Geçtiğimiz günlerde IMF ve Dünya Bankası İstanbul toplantısında, DB Başkanı Robert Zoellick 2010 yılında dünyada “işsizliğin artacağını” ve “59 milyon” insanın işsiz kalacağını belirtti. Toplantının önemli ipuçlarından biri, önümüzdeki dönemde Türkiye’de işsizlik ve yoksulluğun giderek artacak olmasıdır.
Oysa kriz sonucu bir yılda bir milyon üç yüz bin kişi işini kaybetti. Ülkede toplam işsizlik oranı % 20 lere ulaşmış, toplam işsiz sayısı da beş milyon civarındadır.
Başta sağlık hakkı olmak üzere sosyal güvenlik hakkı gasp edilip piyasanın insafına terk edildi. Köylülük küresel tarım politikaları nedeni ile tasfiye olmayla yüz yüze bırakıldı.
Güvencesiz çalışma artık kanıksatıldı. Yüzlerce işçi iş kazalarından, meslek hastalıklarından ölmekte… İşsizlik fonu sermaye odaklarına peşkeş çekilmiş durumda. Kürt sorununun da militarist politikalar egemen durumda, çözüm hala imha ve inkârda aranmaktadır Alevilerin demokratik kültürel talepleri karşılanmamaktadır. Özgürlükçü demokratik bir anayasa talebi karşılanmış değil.
Sendikaların örgütlenme özgürlüğü ve özgür bir toplu pazarlık süreci sağlanamamış, yasal sınırlamalar, barajlar, emek alanına müdahaleler, sendikalara devlet baskısı operasyonlar sürmektedir.
Bu sorun listesini daha da uzatmak mümkündür.
Böylesi zengin mücadele gerektiren toplumsal zemin doğru değerlendirildiğinde süreç, sol ve emek güçlerinin lehine dönüşebilir.
KESK’in tek başına bütün bu sorunlarla baş edebilme olanağı yoktur. Kuşkusuz KESK, bu sorunları bir mücadele gerekçesi yapması gerekir.

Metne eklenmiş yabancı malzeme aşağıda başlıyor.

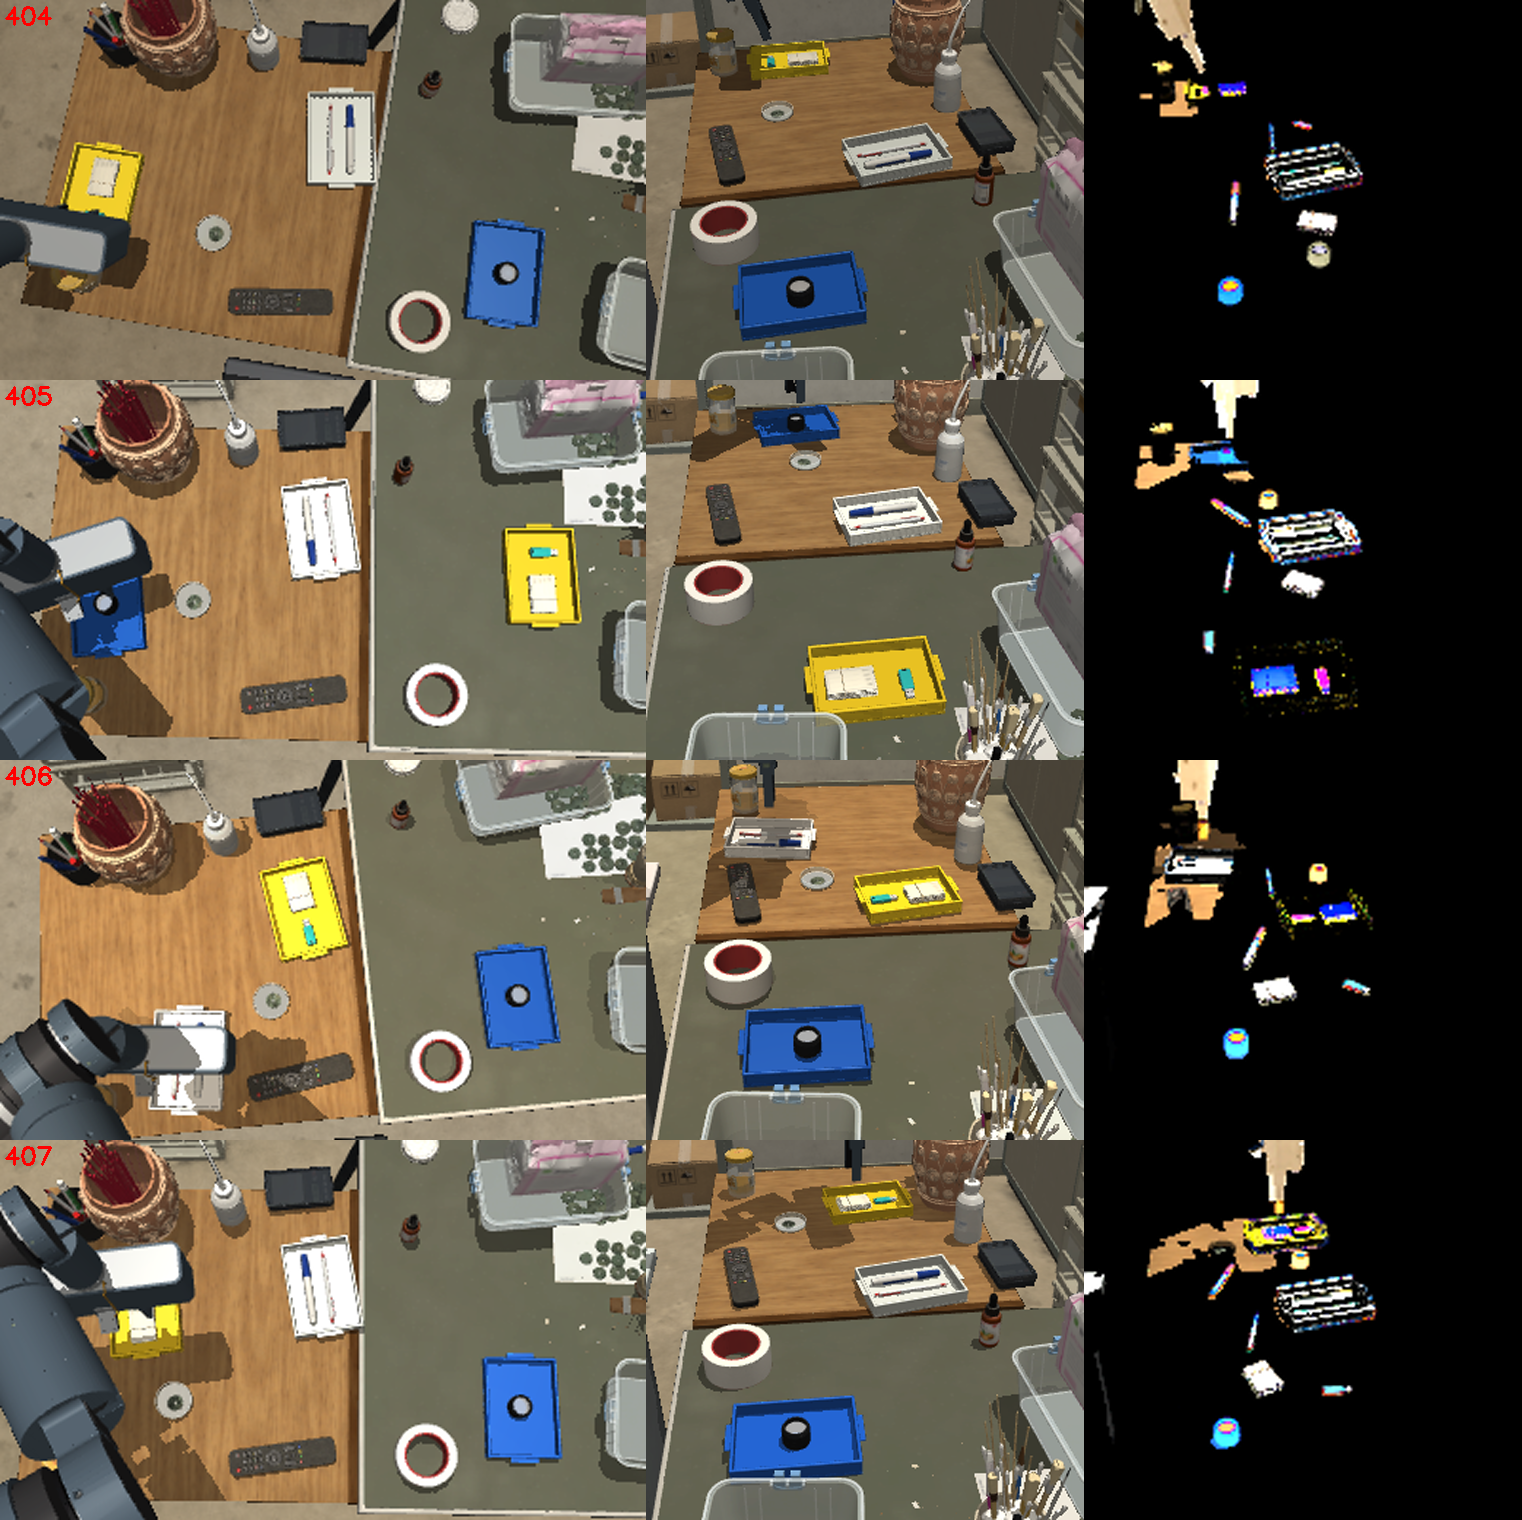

Ancak dışımızdaki yaşamla baş edebilmenin yolu, sol ve sosyalistlerin, Kürtlerin tüm demokrasi ve emek güçlerinin dayanışmasından ve sürece ağırlıklarını koymalarından geçmektedir.
Esas olarak yaşanan daralma güçlü bir sol partinin veya çatı örgütünün olmayışından ve solun moral üstünlüğünü kaybetmesindendir. Bu gün en acil görev milyonları kapitalizmin yıkımından kurtaracak olan güçlü bir emek hareketinin yaratılması sorunudur.
Yol uzun mücadele çetin hepimize kolay gelsin.